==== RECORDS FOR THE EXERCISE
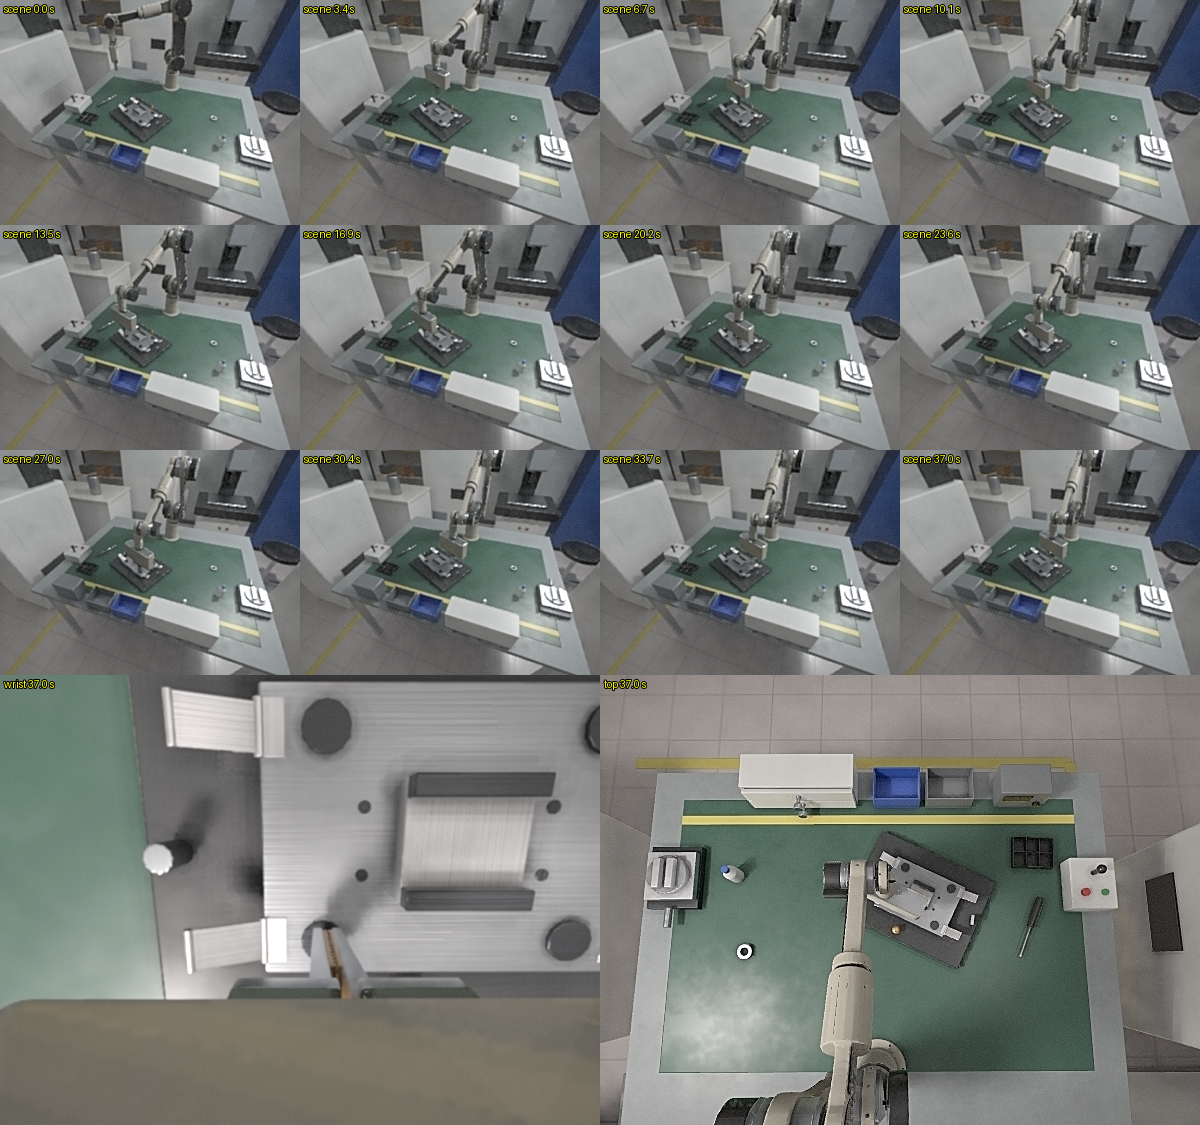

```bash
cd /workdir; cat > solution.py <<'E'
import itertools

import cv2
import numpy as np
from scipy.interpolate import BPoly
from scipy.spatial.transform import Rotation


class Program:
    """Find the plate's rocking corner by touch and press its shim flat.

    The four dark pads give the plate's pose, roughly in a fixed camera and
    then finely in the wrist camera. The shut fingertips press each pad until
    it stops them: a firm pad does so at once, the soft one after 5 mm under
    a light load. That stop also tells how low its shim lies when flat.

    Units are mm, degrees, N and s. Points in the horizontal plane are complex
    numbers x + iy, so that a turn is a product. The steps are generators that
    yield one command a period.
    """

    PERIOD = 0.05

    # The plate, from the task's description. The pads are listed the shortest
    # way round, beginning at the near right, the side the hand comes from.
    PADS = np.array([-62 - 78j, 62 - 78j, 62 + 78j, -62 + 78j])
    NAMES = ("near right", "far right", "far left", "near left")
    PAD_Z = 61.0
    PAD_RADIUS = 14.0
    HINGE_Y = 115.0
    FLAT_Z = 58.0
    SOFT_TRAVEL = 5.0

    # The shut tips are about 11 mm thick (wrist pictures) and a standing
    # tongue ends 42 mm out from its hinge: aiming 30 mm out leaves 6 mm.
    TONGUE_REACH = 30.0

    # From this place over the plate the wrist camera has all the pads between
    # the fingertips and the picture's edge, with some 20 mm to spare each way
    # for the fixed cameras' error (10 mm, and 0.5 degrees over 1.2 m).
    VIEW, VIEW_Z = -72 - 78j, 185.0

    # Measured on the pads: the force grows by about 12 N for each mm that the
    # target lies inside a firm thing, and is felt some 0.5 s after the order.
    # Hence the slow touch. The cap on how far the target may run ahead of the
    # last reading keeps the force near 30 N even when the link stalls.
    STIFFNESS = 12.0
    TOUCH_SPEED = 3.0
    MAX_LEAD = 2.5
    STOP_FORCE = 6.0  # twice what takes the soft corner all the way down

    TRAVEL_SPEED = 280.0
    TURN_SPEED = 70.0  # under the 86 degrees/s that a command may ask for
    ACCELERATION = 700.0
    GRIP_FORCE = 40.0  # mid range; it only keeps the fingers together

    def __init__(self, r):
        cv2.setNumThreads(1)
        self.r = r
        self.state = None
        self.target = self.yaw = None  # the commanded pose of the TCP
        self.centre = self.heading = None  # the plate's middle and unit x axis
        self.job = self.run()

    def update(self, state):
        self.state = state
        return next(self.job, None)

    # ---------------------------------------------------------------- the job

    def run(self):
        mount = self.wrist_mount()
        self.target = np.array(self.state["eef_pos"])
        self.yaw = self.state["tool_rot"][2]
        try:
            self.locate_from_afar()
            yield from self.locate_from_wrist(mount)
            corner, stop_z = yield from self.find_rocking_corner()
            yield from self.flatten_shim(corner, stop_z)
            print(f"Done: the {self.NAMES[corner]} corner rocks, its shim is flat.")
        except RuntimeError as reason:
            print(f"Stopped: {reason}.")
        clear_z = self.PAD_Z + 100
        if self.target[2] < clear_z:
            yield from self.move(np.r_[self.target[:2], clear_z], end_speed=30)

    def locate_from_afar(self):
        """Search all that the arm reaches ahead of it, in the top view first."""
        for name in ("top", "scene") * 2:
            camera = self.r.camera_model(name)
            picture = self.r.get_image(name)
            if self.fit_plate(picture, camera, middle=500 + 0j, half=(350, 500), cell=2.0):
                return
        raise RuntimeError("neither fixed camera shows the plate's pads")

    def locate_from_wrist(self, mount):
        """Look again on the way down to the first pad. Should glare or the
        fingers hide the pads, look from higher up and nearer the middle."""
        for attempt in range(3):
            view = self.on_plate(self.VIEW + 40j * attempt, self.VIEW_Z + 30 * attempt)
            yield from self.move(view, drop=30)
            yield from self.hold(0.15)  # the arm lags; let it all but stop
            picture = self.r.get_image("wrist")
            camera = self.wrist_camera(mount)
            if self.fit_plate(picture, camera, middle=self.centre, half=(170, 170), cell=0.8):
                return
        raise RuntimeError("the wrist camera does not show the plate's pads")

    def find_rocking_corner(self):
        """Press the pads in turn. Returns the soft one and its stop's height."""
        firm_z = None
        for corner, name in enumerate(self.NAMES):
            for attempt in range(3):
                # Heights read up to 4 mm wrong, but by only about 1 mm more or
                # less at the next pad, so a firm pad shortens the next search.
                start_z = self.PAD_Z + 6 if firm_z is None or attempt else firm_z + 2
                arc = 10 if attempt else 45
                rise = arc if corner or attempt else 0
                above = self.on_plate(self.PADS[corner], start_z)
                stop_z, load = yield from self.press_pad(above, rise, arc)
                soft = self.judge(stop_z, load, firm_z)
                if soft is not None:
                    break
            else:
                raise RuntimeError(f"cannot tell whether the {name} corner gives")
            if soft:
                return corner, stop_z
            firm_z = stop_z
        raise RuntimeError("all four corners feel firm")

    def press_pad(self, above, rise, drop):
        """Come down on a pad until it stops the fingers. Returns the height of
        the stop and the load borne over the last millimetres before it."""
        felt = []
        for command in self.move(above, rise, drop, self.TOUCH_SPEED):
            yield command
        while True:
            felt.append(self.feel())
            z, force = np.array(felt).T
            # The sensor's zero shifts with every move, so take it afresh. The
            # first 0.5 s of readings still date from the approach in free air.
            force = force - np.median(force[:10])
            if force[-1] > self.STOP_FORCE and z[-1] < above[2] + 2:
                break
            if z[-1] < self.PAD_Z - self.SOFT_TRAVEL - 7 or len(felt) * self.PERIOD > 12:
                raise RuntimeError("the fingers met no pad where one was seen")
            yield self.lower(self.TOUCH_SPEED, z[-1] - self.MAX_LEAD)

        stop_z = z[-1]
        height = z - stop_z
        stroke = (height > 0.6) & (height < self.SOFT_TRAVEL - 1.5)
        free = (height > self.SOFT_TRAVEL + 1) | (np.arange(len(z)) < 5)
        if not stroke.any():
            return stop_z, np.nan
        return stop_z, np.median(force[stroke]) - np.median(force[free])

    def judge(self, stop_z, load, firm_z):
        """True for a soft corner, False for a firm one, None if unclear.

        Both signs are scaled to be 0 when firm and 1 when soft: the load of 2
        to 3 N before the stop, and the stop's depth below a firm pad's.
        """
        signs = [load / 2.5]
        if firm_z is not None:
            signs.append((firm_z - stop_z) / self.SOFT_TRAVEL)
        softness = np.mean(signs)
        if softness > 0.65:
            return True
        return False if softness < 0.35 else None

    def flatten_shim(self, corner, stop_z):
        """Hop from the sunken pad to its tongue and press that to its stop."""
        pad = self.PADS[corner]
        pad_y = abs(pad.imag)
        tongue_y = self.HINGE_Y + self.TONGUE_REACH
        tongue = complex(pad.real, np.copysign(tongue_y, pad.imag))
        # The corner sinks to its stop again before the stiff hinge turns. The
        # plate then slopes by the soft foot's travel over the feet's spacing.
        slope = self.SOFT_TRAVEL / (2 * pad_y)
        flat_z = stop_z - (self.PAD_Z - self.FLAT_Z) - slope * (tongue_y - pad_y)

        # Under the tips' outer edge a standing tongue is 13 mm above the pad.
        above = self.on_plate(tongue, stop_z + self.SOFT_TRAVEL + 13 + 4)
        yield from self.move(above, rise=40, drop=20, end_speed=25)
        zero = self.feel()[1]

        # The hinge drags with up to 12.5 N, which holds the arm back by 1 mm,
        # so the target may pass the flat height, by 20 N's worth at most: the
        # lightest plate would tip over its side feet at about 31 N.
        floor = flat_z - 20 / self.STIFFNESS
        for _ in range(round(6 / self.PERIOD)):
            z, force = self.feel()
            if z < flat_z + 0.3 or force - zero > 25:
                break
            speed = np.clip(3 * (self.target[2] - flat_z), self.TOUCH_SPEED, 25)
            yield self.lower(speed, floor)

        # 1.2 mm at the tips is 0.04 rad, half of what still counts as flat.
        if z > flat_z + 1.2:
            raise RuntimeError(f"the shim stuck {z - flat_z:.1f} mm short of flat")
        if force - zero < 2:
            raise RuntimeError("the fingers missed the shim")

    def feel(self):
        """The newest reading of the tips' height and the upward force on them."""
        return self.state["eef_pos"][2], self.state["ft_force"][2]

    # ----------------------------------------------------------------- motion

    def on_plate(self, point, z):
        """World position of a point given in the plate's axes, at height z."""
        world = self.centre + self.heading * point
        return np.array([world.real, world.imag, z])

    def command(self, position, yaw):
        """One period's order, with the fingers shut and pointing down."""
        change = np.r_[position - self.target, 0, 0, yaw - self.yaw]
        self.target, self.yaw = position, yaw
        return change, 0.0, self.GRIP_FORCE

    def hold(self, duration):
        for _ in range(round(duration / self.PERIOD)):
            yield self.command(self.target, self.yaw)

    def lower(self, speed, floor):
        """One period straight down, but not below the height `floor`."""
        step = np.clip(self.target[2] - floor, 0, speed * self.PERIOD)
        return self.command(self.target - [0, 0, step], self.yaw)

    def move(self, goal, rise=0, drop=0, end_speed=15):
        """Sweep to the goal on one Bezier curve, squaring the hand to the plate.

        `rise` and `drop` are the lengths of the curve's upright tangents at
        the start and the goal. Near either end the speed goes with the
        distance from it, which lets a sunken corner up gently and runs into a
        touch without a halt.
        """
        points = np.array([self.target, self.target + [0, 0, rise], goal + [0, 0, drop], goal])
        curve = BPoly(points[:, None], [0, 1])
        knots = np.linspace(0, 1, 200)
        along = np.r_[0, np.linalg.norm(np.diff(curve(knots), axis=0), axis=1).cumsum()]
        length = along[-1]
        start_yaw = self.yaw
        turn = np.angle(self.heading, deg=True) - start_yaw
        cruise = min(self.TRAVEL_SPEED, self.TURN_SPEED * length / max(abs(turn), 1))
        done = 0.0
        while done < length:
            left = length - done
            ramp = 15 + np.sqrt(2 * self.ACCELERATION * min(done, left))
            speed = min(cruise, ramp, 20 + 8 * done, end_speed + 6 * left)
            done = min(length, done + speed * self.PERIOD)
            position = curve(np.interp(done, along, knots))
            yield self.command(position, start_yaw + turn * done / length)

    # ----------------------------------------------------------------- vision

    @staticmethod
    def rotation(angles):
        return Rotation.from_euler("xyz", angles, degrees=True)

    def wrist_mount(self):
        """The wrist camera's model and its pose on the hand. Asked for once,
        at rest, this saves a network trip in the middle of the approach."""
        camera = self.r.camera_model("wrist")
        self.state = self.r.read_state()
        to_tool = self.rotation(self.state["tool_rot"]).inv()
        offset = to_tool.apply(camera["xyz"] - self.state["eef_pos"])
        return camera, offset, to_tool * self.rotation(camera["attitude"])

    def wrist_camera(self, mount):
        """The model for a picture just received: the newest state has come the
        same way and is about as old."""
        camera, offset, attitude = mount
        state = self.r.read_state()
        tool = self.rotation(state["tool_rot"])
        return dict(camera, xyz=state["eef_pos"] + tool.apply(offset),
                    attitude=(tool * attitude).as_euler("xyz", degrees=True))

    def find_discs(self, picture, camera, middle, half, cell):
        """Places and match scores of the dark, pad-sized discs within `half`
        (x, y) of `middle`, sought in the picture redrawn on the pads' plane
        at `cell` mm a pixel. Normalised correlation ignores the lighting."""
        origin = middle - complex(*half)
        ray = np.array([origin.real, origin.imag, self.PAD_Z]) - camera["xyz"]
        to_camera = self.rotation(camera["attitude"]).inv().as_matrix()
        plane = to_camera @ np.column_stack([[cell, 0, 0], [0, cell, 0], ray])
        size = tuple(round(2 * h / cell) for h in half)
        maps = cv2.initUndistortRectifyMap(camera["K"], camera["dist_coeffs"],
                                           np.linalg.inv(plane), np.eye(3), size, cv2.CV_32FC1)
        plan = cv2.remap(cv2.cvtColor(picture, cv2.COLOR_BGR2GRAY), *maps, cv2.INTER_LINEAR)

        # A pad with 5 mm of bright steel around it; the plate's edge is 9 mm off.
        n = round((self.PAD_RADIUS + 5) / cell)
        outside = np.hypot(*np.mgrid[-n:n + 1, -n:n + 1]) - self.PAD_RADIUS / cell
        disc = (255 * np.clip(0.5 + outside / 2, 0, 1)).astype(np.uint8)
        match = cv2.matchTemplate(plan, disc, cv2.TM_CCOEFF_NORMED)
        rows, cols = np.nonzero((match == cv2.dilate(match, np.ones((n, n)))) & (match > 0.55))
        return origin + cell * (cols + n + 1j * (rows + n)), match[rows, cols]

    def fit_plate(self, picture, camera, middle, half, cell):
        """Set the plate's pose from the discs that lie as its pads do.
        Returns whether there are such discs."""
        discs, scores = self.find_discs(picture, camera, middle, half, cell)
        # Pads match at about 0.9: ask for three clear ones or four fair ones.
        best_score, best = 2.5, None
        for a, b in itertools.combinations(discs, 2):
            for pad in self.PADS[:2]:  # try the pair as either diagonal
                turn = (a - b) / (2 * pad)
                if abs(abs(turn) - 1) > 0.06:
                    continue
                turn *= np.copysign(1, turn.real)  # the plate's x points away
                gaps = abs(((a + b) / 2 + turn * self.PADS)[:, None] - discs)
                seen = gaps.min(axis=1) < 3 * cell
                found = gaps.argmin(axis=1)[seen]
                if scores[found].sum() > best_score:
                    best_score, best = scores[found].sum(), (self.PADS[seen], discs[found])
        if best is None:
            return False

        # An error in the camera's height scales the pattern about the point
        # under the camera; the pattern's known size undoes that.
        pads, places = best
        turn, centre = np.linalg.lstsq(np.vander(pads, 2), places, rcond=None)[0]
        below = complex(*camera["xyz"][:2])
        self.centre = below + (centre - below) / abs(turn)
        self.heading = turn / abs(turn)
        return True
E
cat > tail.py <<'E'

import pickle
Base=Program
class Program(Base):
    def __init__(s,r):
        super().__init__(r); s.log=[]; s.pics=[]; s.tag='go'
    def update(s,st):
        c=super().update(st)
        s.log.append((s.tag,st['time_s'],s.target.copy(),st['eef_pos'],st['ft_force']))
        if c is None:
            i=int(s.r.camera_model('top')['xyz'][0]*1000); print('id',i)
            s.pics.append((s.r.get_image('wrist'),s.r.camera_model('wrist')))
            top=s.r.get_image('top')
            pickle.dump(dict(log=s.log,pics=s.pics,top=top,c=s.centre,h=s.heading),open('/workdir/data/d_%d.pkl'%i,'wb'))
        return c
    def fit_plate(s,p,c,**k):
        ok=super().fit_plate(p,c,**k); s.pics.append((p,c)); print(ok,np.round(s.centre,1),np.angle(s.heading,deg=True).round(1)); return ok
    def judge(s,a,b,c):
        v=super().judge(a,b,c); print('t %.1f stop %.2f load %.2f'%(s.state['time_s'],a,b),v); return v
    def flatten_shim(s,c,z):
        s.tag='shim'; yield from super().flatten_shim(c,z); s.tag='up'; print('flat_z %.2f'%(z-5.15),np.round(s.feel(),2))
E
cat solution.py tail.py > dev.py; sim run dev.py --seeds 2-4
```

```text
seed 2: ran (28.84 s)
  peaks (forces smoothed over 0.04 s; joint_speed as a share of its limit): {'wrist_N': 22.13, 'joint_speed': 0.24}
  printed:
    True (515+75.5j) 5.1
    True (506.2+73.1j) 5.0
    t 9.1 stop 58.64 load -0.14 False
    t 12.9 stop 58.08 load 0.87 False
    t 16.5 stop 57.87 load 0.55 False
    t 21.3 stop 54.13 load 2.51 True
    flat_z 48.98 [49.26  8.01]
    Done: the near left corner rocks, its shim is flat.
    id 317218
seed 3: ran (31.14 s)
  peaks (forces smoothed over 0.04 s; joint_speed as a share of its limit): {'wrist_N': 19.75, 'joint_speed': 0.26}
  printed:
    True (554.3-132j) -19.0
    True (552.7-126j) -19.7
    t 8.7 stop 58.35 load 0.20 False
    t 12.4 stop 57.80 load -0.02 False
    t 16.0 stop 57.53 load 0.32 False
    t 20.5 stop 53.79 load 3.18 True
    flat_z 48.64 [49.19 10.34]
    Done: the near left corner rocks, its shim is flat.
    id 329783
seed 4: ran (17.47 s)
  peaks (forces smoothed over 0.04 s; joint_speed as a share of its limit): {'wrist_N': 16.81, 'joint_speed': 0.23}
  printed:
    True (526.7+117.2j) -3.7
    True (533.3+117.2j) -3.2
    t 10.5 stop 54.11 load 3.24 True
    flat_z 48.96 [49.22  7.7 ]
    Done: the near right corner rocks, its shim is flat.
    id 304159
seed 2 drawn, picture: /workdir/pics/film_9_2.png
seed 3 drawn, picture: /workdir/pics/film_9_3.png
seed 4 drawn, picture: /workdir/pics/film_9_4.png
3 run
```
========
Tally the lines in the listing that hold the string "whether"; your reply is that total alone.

2